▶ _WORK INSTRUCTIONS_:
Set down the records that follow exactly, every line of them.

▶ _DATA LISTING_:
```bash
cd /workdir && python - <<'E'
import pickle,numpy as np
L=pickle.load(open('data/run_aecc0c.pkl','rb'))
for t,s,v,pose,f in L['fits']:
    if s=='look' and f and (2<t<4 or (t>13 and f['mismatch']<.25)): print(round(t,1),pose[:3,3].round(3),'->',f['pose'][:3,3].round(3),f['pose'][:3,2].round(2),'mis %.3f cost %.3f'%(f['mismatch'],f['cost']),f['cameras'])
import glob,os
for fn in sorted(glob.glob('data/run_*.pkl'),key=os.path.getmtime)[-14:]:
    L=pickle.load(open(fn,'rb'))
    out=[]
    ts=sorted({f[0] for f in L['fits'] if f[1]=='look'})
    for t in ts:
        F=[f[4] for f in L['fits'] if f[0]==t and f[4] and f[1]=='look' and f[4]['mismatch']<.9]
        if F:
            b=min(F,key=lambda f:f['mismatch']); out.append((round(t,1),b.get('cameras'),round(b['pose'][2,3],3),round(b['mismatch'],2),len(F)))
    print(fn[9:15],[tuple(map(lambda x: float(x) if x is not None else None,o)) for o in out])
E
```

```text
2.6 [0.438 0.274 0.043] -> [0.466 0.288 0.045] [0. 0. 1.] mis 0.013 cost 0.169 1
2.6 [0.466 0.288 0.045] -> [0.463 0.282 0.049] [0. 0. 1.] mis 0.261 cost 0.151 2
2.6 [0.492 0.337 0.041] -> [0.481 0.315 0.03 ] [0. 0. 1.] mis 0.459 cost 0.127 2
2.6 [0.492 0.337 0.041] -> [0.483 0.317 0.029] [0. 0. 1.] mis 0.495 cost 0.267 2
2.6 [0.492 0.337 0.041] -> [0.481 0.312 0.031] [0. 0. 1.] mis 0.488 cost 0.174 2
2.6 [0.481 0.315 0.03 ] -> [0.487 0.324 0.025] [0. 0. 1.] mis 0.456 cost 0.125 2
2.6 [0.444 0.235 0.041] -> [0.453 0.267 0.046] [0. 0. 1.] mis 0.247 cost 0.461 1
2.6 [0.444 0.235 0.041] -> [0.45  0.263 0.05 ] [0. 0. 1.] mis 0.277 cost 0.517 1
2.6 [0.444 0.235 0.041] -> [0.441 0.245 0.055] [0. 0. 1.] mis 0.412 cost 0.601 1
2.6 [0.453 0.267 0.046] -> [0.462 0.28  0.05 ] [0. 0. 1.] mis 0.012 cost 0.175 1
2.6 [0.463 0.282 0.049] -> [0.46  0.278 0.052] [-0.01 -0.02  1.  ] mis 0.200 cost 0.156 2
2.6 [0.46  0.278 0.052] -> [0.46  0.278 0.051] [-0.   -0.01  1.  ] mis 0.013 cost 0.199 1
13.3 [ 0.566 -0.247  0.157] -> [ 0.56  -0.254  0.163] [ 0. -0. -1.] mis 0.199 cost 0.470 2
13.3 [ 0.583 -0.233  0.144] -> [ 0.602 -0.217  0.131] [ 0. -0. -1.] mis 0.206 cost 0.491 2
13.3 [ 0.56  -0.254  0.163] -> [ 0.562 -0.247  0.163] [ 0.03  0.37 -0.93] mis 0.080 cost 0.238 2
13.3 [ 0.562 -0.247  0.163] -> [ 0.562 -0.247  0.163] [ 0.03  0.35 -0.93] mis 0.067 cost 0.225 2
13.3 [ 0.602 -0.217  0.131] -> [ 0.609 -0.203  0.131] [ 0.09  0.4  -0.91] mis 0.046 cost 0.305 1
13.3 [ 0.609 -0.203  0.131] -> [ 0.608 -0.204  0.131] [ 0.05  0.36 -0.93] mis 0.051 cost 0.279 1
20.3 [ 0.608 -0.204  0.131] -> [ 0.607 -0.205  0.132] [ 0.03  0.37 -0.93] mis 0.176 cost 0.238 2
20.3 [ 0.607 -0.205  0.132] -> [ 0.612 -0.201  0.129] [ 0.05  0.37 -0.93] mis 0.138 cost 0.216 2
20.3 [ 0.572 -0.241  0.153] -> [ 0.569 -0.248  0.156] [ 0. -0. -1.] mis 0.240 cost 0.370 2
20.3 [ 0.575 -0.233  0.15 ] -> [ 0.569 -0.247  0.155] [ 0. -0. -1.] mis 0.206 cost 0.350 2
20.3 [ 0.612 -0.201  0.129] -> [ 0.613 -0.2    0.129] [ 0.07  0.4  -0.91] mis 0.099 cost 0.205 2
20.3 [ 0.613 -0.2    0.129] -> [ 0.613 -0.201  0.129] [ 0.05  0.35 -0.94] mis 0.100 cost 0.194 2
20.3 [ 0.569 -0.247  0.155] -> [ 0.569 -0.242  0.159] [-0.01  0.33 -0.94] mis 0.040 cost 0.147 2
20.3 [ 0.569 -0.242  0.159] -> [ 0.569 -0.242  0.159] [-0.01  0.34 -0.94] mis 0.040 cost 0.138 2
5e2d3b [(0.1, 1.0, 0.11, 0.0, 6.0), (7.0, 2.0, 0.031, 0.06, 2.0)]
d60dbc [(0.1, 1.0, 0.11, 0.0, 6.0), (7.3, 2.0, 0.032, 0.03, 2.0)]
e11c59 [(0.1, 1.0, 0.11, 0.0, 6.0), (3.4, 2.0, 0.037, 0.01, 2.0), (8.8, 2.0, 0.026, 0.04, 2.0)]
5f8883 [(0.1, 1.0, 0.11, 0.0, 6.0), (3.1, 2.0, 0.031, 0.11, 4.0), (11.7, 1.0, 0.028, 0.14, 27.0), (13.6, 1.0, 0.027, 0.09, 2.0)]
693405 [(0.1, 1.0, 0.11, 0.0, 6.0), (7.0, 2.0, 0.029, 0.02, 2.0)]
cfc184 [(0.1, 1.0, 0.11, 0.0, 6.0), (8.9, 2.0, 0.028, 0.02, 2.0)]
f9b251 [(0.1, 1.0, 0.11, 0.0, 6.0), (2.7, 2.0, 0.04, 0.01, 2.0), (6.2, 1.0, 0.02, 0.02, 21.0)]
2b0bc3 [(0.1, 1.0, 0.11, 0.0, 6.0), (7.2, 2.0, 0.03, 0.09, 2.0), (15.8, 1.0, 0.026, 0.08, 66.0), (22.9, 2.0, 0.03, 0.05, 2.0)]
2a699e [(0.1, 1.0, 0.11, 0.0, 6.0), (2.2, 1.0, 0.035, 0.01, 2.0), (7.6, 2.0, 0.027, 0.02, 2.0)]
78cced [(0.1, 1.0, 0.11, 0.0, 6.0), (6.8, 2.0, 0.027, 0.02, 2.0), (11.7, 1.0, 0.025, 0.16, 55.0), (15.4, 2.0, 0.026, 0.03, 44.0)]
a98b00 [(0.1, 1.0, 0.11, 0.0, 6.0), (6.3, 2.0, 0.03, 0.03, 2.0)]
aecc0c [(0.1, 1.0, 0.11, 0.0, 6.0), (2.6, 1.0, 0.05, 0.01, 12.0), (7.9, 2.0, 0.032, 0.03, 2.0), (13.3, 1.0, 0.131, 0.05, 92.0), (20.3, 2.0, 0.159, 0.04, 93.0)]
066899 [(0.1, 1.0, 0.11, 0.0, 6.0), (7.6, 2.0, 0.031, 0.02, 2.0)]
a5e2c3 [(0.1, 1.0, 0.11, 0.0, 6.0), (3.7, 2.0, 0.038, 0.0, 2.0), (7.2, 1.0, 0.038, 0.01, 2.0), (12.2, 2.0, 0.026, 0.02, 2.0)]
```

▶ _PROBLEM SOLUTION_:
```bash
cd /workdir && python - <<'E'
import pickle,numpy as np
L=pickle.load(open('data/run_aecc0c.pkl','rb'))
for t,s,v,pose,f in L['fits']:
    if s=='look' and f and (2<t<4 or (t>13 and f['mismatch']<.25)): print(round(t,1),pose[:3,3].round(3),'->',f['pose'][:3,3].round(3),f['pose'][:3,2].round(2),'mis %.3f cost %.3f'%(f['mismatch'],f['cost']),f['cameras'])
import glob,os
for fn in sorted(glob.glob('data/run_*.pkl'),key=os.path.getmtime)[-14:]:
    L=pickle.load(open(fn,'rb'))
    out=[]
    ts=sorted({f[0] for f in L['fits'] if f[1]=='look'})
    for t in ts:
        F=[f[4] for f in L['fits'] if f[0]==t and f[4] and f[1]=='look' and f[4]['mismatch']<.9]
        if F:
            b=min(F,key=lambda f:f['mismatch']); out.append((round(t,1),b.get('cameras'),round(b['pose'][2,3],3),round(b['mismatch'],2),len(F)))
    print(fn[9:15],[tuple(map(lambda x: float(x) if x is not None else None,o)) for o in out])
E
```

```text
2.6 [0.438 0.274 0.043] -> [0.466 0.288 0.045] [0. 0. 1.] mis 0.013 cost 0.169 1
2.6 [0.466 0.288 0.045] -> [0.463 0.282 0.049] [0. 0. 1.] mis 0.261 cost 0.151 2
2.6 [0.492 0.337 0.041] -> [0.481 0.315 0.03 ] [0. 0. 1.] mis 0.459 cost 0.127 2
2.6 [0.492 0.337 0.041] -> [0.483 0.317 0.029] [0. 0. 1.] mis 0.495 cost 0.267 2
2.6 [0.492 0.337 0.041] -> [0.481 0.312 0.031] [0. 0. 1.] mis 0.488 cost 0.174 2
2.6 [0.481 0.315 0.03 ] -> [0.487 0.324 0.025] [0. 0. 1.] mis 0.456 cost 0.125 2
2.6 [0.444 0.235 0.041] -> [0.453 0.267 0.046] [0. 0. 1.] mis 0.247 cost 0.461 1
2.6 [0.444 0.235 0.041] -> [0.45  0.263 0.05 ] [0. 0. 1.] mis 0.277 cost 0.517 1
2.6 [0.444 0.235 0.041] -> [0.441 0.245 0.055] [0. 0. 1.] mis 0.412 cost 0.601 1
2.6 [0.453 0.267 0.046] -> [0.462 0.28  0.05 ] [0. 0. 1.] mis 0.012 cost 0.175 1
2.6 [0.463 0.282 0.049] -> [0.46  0.278 0.052] [-0.01 -0.02  1.  ] mis 0.200 cost 0.156 2
2.6 [0.46  0.278 0.052] -> [0.46  0.278 0.051] [-0.   -0.01  1.  ] mis 0.013 cost 0.199 1
13.3 [ 0.566 -0.247  0.157] -> [ 0.56  -0.254  0.163] [ 0. -0. -1.] mis 0.199 cost 0.470 2
13.3 [ 0.583 -0.233  0.144] -> [ 0.602 -0.217  0.131] [ 0. -0. -1.] mis 0.206 cost 0.491 2
13.3 [ 0.56  -0.254  0.163] -> [ 0.562 -0.247  0.163] [ 0.03  0.37 -0.93] mis 0.080 cost 0.238 2
13.3 [ 0.562 -0.247  0.163] -> [ 0.562 -0.247  0.163] [ 0.03  0.35 -0.93] mis 0.067 cost 0.225 2
13.3 [ 0.602 -0.217  0.131] -> [ 0.609 -0.203  0.131] [ 0.09  0.4  -0.91] mis 0.046 cost 0.305 1
13.3 [ 0.609 -0.203  0.131] -> [ 0.608 -0.204  0.131] [ 0.05  0.36 -0.93] mis 0.051 cost 0.279 1
20.3 [ 0.608 -0.204  0.131] -> [ 0.607 -0.205  0.132] [ 0.03  0.37 -0.93] mis 0.176 cost 0.238 2
20.3 [ 0.607 -0.205  0.132] -> [ 0.612 -0.201  0.129] [ 0.05  0.37 -0.93] mis 0.138 cost 0.216 2
20.3 [ 0.572 -0.241  0.153] -> [ 0.569 -0.248  0.156] [ 0. -0. -1.] mis 0.240 cost 0.370 2
20.3 [ 0.575 -0.233  0.15 ] -> [ 0.569 -0.247  0.155] [ 0. -0. -1.] mis 0.206 cost 0.350 2
20.3 [ 0.612 -0.201  0.129] -> [ 0.613 -0.2    0.129] [ 0.07  0.4  -0.91] mis 0.099 cost 0.205 2
20.3 [ 0.613 -0.2    0.129] -> [ 0.613 -0.201  0.129] [ 0.05  0.35 -0.94] mis 0.100 cost 0.194 2
20.3 [ 0.569 -0.247  0.155] -> [ 0.569 -0.242  0.159] [-0.01  0.33 -0.94] mis 0.040 cost 0.147 2
20.3 [ 0.569 -0.242  0.159] -> [ 0.569 -0.242  0.159] [-0.01  0.34 -0.94] mis 0.040 cost 0.138 2
5e2d3b [(0.1, 1.0, 0.11, 0.0, 6.0), (7.0, 2.0, 0.031, 0.06, 2.0)]
d60dbc [(0.1, 1.0, 0.11, 0.0, 6.0), (7.3, 2.0, 0.032, 0.03, 2.0)]
e11c59 [(0.1, 1.0, 0.11, 0.0, 6.0), (3.4, 2.0, 0.037, 0.01, 2.0), (8.8, 2.0, 0.026, 0.04, 2.0)]
5f8883 [(0.1, 1.0, 0.11, 0.0, 6.0), (3.1, 2.0, 0.031, 0.11, 4.0), (11.7, 1.0, 0.028, 0.14, 27.0), (13.6, 1.0, 0.027, 0.09, 2.0)]
693405 [(0.1, 1.0, 0.11, 0.0, 6.0), (7.0, 2.0, 0.029, 0.02, 2.0)]
cfc184 [(0.1, 1.0, 0.11, 0.0, 6.0), (8.9, 2.0, 0.028, 0.02, 2.0)]
f9b251 [(0.1, 1.0, 0.11, 0.0, 6.0), (2.7, 2.0, 0.04, 0.01, 2.0), (6.2, 1.0, 0.02, 0.02, 21.0)]
2b0bc3 [(0.1, 1.0, 0.11, 0.0, 6.0), (7.2, 2.0, 0.03, 0.09, 2.0), (15.8, 1.0, 0.026, 0.08, 66.0), (22.9, 2.0, 0.03, 0.05, 2.0)]
2a699e [(0.1, 1.0, 0.11, 0.0, 6.0), (2.2, 1.0, 0.035, 0.01, 2.0), (7.6, 2.0, 0.027, 0.02, 2.0)]
78cced [(0.1, 1.0, 0.11, 0.0, 6.0), (6.8, 2.0, 0.027, 0.02, 2.0), (11.7, 1.0, 0.025, 0.16, 55.0), (15.4, 2.0, 0.026, 0.03, 44.0)]
a98b00 [(0.1, 1.0, 0.11, 0.0, 6.0), (6.3, 2.0, 0.03, 0.03, 2.0)]
aecc0c [(0.1, 1.0, 0.11, 0.0, 6.0), (2.6, 1.0, 0.05, 0.01, 12.0), (7.9, 2.0, 0.032, 0.03, 2.0), (13.3, 1.0, 0.131, 0.05, 92.0), (20.3, 2.0, 0.159, 0.04, 93.0)]
066899 [(0.1, 1.0, 0.11, 0.0, 6.0), (7.6, 2.0, 0.031, 0.02, 2.0)]
a5e2c3 [(0.1, 1.0, 0.11, 0.0, 6.0), (3.7, 2.0, 0.038, 0.0, 2.0), (7.2, 1.0, 0.038, 0.01, 2.0), (12.2, 2.0, 0.026, 0.02, 2.0)]
```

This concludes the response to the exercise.